E eles sabem, e caladinhos como este autor vão acusando a Europa, e a Europa que resolva.

É só ver o rosto tranquilo como homens mulheres e crianças africanas naufragam nas costas de Espanha da França e da Itália.

E nós daqui do blogsforanada a ver!

É a vida!

Obrigado BS esmiuça o que possas, porque a luta continua.

Anónimo disse...

António Rosinha e António Graça Abreu, pelos vistos só quem desgastou o cabedal e os miolos em áfrica é que se preocupa com os povos que morrem de fome e não tem direito a nada.A demagogia das nações unidas continua igual ou pior, com os burocratas bem pagos e barriga cheia.
Alguem acredita ainda que este tipo de gente resolve alguma coisa?
Um abraço
Carlos Gaspar

Cherno AB disse...

Caros Amigos, caro MBS,

Para uma melhor compreensao da recensao que nos ofereces, era importante sabermos quem eh o autor e qual a sua dimensao politica e/ou literaria.

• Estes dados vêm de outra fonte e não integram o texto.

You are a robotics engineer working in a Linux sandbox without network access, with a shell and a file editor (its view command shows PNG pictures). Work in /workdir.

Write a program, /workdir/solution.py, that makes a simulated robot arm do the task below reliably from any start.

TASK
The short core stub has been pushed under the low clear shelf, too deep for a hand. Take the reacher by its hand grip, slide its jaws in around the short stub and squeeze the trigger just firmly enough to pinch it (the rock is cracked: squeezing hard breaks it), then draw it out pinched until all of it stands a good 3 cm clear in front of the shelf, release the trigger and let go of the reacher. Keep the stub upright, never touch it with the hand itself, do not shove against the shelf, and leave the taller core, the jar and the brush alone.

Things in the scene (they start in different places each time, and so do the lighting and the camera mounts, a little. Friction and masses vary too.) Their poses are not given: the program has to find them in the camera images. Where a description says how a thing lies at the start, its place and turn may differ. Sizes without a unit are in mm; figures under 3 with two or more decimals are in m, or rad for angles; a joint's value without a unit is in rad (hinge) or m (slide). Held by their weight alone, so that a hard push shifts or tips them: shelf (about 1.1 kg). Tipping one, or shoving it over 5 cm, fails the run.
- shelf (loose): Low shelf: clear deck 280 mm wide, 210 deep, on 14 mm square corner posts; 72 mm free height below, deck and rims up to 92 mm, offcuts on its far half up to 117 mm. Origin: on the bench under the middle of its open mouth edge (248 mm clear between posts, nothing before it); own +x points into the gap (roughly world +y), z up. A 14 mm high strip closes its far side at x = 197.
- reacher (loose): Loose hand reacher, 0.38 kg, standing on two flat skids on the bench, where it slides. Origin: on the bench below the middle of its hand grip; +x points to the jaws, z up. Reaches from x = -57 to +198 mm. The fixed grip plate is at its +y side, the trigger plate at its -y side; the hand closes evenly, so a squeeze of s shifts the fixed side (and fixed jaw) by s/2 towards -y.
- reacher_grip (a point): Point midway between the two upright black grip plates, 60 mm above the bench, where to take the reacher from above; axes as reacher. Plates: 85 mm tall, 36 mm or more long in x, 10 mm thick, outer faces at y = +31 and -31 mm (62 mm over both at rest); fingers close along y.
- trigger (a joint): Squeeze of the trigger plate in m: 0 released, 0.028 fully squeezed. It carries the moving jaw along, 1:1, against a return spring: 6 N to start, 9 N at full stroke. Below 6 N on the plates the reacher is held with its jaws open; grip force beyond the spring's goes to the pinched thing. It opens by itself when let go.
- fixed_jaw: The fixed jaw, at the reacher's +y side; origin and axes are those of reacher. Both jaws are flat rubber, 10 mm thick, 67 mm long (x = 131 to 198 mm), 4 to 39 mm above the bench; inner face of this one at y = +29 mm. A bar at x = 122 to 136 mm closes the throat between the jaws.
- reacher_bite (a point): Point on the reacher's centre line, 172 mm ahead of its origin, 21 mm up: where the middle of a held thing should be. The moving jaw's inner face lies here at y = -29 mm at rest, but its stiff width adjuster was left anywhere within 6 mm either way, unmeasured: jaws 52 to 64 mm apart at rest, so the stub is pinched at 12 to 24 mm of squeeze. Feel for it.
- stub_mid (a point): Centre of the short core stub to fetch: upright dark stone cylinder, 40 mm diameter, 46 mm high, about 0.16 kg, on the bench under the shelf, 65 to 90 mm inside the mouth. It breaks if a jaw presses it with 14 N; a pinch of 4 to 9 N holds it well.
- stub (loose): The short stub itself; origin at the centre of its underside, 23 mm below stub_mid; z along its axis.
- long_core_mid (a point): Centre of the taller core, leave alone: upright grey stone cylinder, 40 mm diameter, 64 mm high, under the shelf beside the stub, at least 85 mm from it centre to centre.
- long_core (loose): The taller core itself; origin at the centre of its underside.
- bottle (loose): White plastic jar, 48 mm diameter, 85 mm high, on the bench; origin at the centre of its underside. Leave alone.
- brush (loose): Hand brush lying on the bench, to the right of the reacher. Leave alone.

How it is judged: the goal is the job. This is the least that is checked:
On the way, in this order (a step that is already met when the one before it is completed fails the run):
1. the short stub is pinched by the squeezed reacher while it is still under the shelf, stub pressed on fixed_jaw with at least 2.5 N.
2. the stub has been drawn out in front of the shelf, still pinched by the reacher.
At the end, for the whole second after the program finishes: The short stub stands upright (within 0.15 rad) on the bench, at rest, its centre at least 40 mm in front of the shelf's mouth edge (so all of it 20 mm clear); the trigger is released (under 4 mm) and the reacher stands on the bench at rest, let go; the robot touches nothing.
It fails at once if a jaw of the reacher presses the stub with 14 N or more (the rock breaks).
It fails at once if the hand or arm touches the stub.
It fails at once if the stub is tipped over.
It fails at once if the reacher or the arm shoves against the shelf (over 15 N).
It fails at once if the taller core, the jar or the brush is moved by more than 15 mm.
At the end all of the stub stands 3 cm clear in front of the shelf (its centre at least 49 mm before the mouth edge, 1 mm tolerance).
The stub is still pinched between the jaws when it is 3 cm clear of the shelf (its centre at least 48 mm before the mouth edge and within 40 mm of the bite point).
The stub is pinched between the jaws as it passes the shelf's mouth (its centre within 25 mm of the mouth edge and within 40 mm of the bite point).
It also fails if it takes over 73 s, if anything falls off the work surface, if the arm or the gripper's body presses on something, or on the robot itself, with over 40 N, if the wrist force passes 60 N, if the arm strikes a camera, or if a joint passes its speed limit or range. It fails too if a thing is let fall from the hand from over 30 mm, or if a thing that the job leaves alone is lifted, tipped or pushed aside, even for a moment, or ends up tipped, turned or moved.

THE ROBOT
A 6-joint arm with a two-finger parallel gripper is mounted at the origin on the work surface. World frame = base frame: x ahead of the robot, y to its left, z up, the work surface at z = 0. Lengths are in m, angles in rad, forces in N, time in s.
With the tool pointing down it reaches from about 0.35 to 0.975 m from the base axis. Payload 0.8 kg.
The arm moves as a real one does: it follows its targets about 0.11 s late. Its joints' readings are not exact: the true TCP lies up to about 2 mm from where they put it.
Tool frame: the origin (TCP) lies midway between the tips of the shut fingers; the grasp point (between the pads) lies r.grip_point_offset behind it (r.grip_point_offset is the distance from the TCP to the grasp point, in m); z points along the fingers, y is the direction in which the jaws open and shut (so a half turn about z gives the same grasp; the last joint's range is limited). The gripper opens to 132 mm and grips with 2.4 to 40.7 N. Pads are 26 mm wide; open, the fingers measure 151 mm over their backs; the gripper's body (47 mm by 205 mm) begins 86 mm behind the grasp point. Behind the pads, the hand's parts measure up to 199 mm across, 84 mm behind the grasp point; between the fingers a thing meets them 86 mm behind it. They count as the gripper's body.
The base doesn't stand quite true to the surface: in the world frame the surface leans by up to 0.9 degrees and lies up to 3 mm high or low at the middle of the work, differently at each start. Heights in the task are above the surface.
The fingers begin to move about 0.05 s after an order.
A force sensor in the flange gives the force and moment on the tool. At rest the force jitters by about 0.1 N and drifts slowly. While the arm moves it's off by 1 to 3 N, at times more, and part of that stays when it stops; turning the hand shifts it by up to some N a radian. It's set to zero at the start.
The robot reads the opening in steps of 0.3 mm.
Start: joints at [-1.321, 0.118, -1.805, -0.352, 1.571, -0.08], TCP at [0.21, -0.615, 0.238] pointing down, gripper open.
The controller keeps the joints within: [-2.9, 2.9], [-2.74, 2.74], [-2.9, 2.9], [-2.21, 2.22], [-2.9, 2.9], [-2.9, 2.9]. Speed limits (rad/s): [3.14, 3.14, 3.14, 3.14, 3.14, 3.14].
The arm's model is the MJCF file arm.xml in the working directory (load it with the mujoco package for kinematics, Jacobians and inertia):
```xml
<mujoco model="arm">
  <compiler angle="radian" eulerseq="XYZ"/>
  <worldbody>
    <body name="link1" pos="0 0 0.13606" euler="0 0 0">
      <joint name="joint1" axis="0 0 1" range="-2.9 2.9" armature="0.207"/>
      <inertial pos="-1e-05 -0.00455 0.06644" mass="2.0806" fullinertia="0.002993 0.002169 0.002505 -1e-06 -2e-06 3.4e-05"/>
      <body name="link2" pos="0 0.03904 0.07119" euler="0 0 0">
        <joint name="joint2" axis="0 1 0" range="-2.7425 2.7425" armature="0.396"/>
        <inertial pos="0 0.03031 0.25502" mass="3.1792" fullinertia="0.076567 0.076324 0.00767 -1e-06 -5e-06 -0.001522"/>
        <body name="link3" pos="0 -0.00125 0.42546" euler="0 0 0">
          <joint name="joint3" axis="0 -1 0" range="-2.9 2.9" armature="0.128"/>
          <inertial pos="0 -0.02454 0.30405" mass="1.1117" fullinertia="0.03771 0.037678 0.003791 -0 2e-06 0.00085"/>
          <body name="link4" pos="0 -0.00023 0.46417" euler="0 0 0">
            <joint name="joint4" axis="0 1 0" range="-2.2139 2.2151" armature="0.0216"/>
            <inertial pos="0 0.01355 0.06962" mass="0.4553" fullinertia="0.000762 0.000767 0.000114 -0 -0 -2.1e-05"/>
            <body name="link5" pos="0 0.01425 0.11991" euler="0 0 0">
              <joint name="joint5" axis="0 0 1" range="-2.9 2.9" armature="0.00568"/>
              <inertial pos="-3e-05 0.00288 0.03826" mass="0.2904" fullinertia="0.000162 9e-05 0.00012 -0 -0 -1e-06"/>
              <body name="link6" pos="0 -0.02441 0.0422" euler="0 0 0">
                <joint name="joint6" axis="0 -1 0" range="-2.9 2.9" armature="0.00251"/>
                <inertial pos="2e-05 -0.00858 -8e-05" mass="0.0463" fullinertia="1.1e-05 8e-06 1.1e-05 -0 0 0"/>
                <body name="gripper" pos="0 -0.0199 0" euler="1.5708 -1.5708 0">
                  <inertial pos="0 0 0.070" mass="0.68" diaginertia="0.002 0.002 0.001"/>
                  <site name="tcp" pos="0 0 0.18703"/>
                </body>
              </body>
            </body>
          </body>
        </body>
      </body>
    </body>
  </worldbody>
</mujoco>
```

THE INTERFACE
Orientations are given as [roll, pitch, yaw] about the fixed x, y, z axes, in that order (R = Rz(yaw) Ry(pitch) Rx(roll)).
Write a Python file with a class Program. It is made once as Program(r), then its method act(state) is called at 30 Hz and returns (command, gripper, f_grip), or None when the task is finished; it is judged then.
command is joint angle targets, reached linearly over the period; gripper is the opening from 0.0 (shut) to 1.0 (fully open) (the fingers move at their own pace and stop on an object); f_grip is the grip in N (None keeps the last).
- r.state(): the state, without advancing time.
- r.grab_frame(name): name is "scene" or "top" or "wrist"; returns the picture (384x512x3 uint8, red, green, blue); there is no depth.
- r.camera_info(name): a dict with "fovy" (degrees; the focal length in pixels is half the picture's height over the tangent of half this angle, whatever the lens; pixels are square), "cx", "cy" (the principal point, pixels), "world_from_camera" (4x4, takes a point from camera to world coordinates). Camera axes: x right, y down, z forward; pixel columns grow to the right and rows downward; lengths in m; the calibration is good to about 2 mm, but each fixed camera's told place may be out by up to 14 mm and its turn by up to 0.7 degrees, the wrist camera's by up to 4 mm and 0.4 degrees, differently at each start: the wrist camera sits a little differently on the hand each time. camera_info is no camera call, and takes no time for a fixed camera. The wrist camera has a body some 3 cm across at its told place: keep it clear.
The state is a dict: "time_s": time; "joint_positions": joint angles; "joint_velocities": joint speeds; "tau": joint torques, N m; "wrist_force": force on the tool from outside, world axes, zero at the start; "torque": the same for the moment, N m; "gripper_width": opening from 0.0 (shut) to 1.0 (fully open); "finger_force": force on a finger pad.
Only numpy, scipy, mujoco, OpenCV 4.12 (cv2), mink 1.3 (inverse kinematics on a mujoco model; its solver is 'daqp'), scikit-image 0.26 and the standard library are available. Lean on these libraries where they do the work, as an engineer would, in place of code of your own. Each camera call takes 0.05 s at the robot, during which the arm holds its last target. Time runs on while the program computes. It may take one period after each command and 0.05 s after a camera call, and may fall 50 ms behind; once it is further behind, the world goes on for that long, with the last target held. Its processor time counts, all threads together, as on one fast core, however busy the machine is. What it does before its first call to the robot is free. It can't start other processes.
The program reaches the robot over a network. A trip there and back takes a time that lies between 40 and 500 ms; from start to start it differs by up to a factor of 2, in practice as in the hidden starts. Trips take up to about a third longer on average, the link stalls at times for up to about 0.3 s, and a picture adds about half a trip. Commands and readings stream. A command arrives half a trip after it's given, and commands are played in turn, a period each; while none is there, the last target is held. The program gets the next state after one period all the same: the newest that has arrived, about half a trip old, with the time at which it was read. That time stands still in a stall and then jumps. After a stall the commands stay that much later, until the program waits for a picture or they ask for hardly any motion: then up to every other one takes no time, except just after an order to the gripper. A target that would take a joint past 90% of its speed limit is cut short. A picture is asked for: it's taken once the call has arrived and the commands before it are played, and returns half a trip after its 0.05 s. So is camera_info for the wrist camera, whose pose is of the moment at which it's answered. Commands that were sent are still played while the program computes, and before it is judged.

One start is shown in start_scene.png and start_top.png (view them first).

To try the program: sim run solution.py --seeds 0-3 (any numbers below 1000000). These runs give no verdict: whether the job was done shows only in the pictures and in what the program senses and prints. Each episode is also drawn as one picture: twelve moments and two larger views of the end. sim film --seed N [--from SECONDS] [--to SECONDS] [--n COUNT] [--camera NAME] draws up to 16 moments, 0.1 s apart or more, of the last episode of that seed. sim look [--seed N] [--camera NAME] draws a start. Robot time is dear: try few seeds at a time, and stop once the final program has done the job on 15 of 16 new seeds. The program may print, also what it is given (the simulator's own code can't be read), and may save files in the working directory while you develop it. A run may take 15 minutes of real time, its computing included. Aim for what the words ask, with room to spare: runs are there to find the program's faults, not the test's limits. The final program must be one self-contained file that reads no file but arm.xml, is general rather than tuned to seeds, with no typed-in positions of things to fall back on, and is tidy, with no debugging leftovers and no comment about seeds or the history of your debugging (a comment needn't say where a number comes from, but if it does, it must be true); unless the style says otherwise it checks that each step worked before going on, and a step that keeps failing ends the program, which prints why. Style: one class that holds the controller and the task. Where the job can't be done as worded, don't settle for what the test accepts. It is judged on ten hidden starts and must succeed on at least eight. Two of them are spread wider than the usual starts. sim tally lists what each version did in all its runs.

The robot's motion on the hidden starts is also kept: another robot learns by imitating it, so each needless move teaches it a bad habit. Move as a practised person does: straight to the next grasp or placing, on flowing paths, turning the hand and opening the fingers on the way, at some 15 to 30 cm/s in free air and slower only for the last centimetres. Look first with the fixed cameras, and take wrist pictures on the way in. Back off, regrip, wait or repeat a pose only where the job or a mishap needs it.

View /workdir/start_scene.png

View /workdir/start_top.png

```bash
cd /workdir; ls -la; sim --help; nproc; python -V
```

Mongo Beti, alias, Alexandre Biyidi Awala (1932), terminou os seus estudos de filosofia e de Letras em 1951 e foi Professor de Letras em Franca durante muitos anos. Ao mesmo tempo, foi um dos mais proficuos escritores de Africa e sobre Africa, tendo denunciado sempre os mecanismos de alienacao e de opressao dos povos africanos, utilizados pelas potencias que dominam o mundo, em particular dos povos de Cameroes, seu pais natal, pela Franca, ao ponto de, em 1972, os seus livros serem proibidos nesse pais, com a publicacao de: "Main basse sur le Cameroun: Autopsie d'une decolonization" e "Le process du Cameroun".

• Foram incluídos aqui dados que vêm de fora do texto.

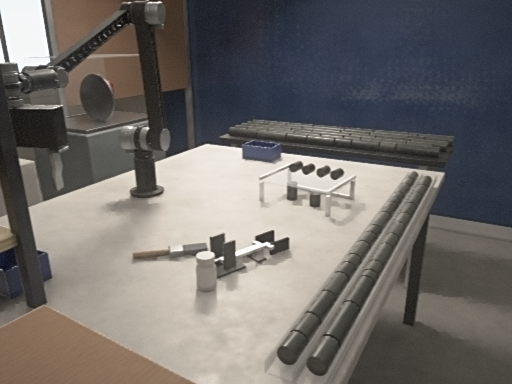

Voltou ao pais em 1991 e regressou definitivamente em 1994, mas sempre engajado na denuncia dos atropelos e da ma governacao dos poderes que a Franca ajudou a instalar nas suas ex-colonias, muitas vezes, a custa de muitas vidas. a este proposito, o antigo Presidente Frances, Francois Hollande, pediu desculpas e reconheceu o papel nefasto da Franca nos primordios da independencia dos Cameroes que foi a primeira colonia em Africa a revoltar-se contra a colonizacao.

Mas, Mongo Beti nao tinha somente admiradores em Africa e no mundo, muitos o criticavam pelo facto de criticar a Franca e os seus metodos neo-coloniais e ao mesmo tempo nao poder dispensar a "vida facil e comoda" na Capital Francesa.

Para terminar, quero agradecer ao Juvenal Amado pela lucidez e a humanidade das suas palavras e dizer, por minha conta, que quando se fala de Colonialismo os Portugueses podem ter motivos para preocupacao, mas quando se fala do Imperialismo e Neo-colonialismo, ja Portugal nao faz parte ou se faz parte nao ocupa os lugares cimeiros, conforme nos esclareceu A. Cabral desde os anos 60.